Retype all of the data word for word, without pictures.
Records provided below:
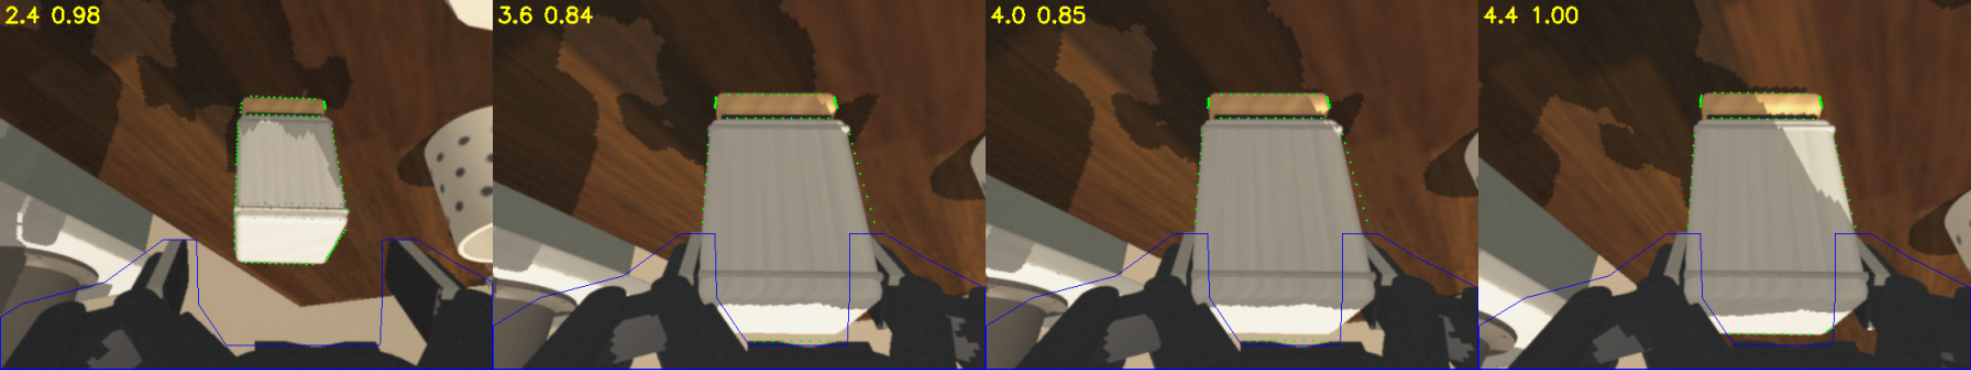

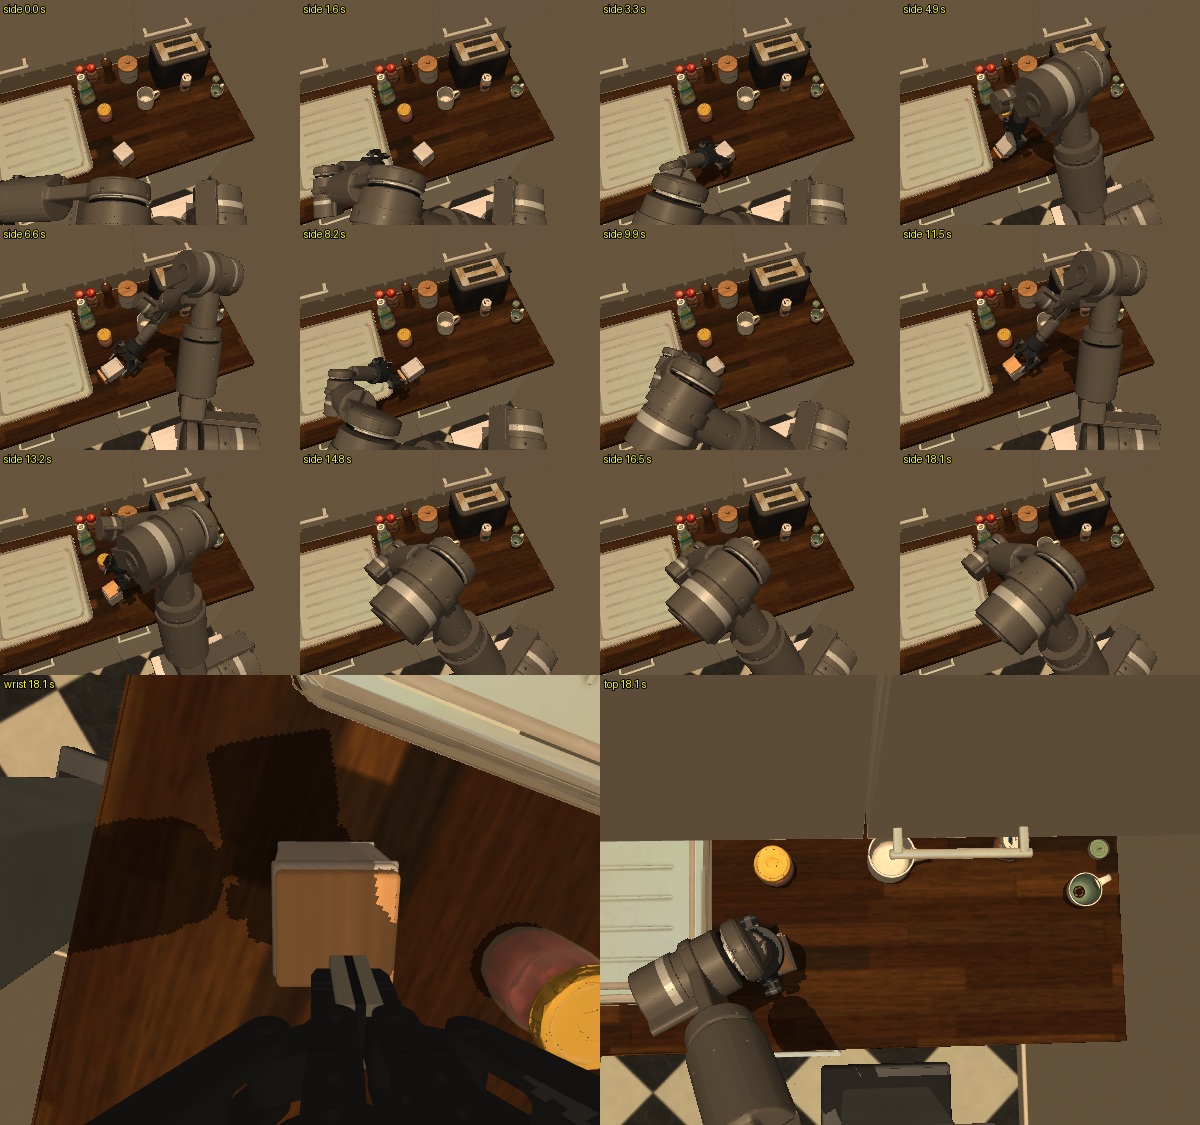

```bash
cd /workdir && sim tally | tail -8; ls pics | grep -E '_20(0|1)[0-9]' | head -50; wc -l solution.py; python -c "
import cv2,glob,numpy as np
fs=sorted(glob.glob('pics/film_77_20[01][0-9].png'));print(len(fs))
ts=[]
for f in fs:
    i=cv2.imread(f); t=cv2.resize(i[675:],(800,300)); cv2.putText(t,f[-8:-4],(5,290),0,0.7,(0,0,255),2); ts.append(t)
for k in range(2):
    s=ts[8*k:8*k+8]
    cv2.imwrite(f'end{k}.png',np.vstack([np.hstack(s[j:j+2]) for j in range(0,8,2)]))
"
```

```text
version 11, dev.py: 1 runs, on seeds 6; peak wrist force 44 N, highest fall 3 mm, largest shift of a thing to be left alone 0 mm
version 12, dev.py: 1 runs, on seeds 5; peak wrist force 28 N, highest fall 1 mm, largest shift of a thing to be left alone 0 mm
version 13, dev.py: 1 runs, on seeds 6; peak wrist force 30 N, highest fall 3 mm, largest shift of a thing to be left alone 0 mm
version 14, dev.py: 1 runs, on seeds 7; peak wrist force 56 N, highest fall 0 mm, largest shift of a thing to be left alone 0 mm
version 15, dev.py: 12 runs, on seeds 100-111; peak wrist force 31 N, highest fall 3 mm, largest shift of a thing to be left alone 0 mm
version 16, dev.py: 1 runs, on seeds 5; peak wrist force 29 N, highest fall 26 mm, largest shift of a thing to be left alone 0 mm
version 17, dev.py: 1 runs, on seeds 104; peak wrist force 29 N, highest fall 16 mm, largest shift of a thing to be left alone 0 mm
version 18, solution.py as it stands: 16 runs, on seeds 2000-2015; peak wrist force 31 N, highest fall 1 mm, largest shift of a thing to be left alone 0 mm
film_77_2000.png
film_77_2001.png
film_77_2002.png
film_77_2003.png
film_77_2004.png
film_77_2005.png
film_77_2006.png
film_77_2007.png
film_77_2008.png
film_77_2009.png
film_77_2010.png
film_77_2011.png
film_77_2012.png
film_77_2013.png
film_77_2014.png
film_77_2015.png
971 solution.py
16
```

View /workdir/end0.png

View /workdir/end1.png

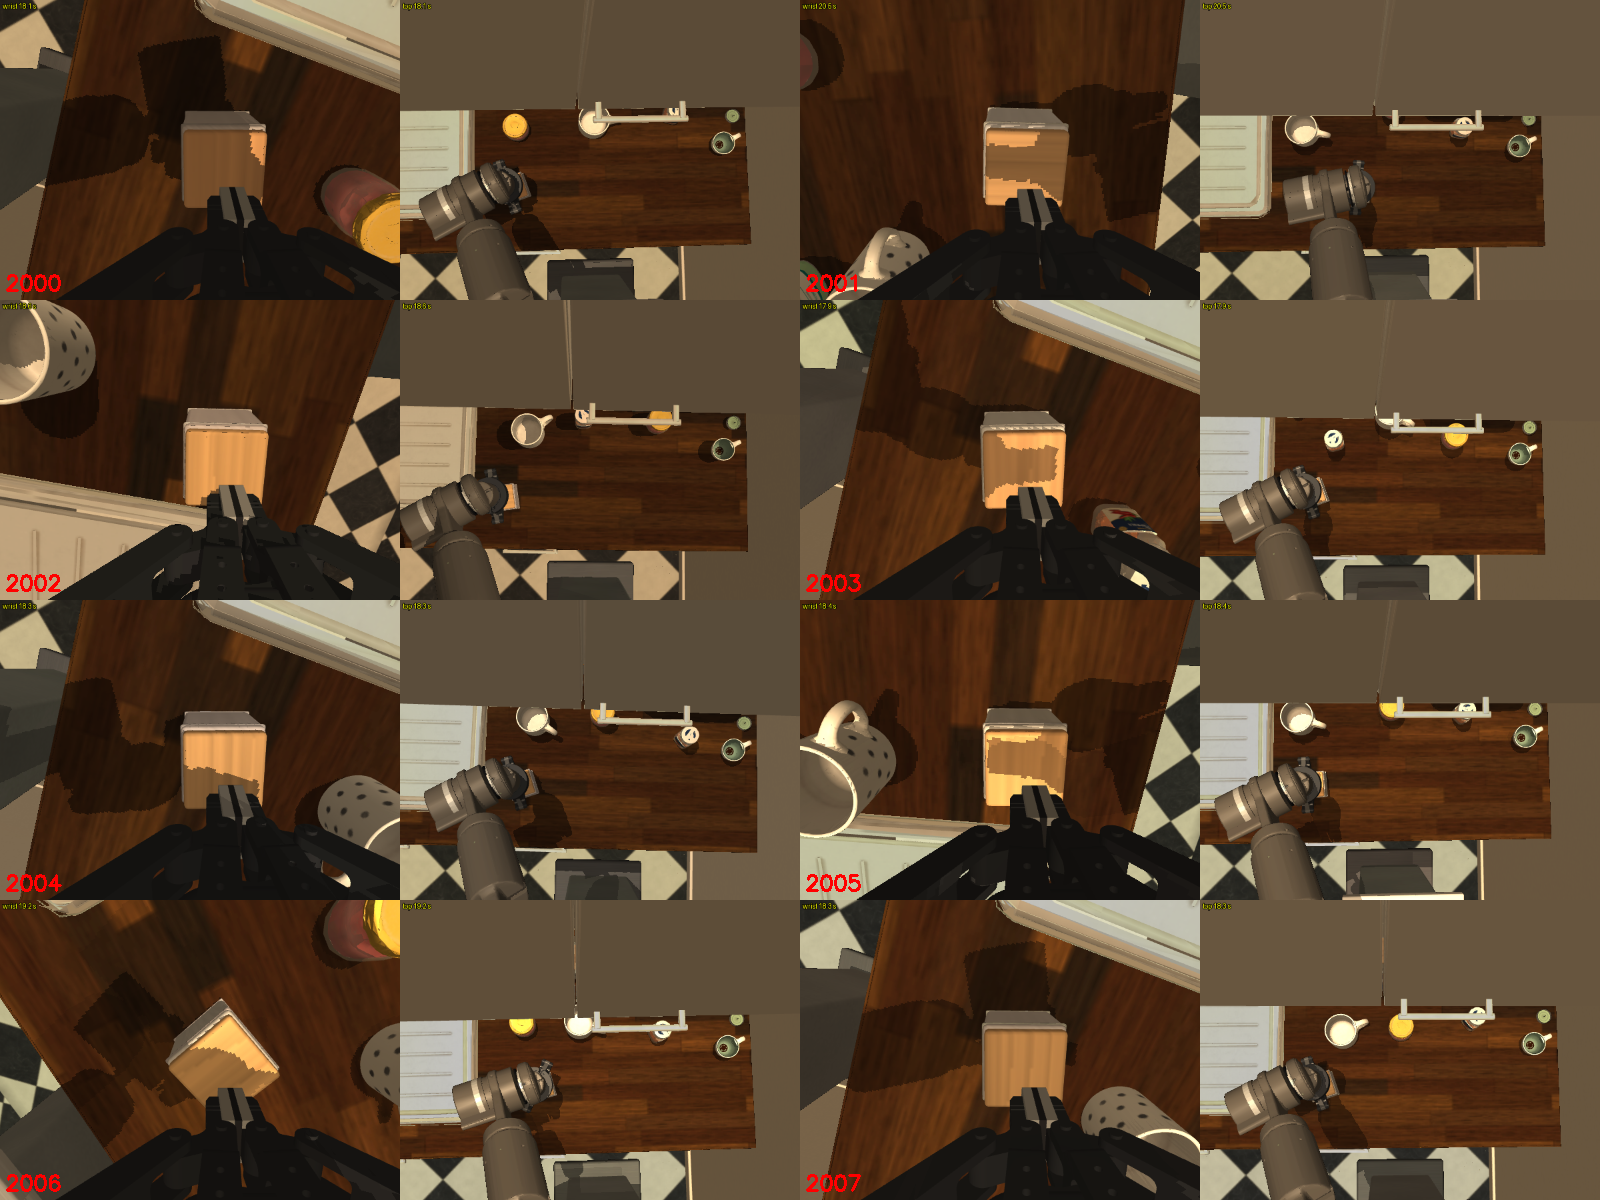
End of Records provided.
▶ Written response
```bash
cd /workdir && sim tally | tail -8; ls pics | grep -E '_20(0|1)[0-9]' | head -50; wc -l solution.py; python -c "
import cv2,glob,numpy as np
fs=sorted(glob.glob('pics/film_77_20[01][0-9].png'));print(len(fs))
ts=[]
for f in fs:
    i=cv2.imread(f); t=cv2.resize(i[675:],(800,300)); cv2.putText(t,f[-8:-4],(5,290),0,0.7,(0,0,255),2); ts.append(t)
for k in range(2):
    s=ts[8*k:8*k+8]
    cv2.imwrite(f'end{k}.png',np.vstack([np.hstack(s[j:j+2]) for j in range(0,8,2)]))
"
```

```text
version 11, dev.py: 1 runs, on seeds 6; peak wrist force 44 N, highest fall 3 mm, largest shift of a thing to be left alone 0 mm
version 12, dev.py: 1 runs, on seeds 5; peak wrist force 28 N, highest fall 1 mm, largest shift of a thing to be left alone 0 mm
version 13, dev.py: 1 runs, on seeds 6; peak wrist force 30 N, highest fall 3 mm, largest shift of a thing to be left alone 0 mm
version 14, dev.py: 1 runs, on seeds 7; peak wrist force 56 N, highest fall 0 mm, largest shift of a thing to be left alone 0 mm
version 15, dev.py: 12 runs, on seeds 100-111; peak wrist force 31 N, highest fall 3 mm, largest shift of a thing to be left alone 0 mm
version 16, dev.py: 1 runs, on seeds 5; peak wrist force 29 N, highest fall 26 mm, largest shift of a thing to be left alone 0 mm
version 17, dev.py: 1 runs, on seeds 104; peak wrist force 29 N, highest fall 16 mm, largest shift of a thing to be left alone 0 mm
version 18, solution.py as it stands: 16 runs, on seeds 2000-2015; peak wrist force 31 N, highest fall 1 mm, largest shift of a thing to be left alone 0 mm
film_77_2000.png
film_77_2001.png
film_77_2002.png
film_77_2003.png
film_77_2004.png
film_77_2005.png
film_77_2006.png
film_77_2007.png
film_77_2008.png
film_77_2009.png
film_77_2010.png
film_77_2011.png
film_77_2012.png
film_77_2013.png
film_77_2014.png
film_77_2015.png
971 solution.py
16
```

View /workdir/end0.png

View /workdir/end1.png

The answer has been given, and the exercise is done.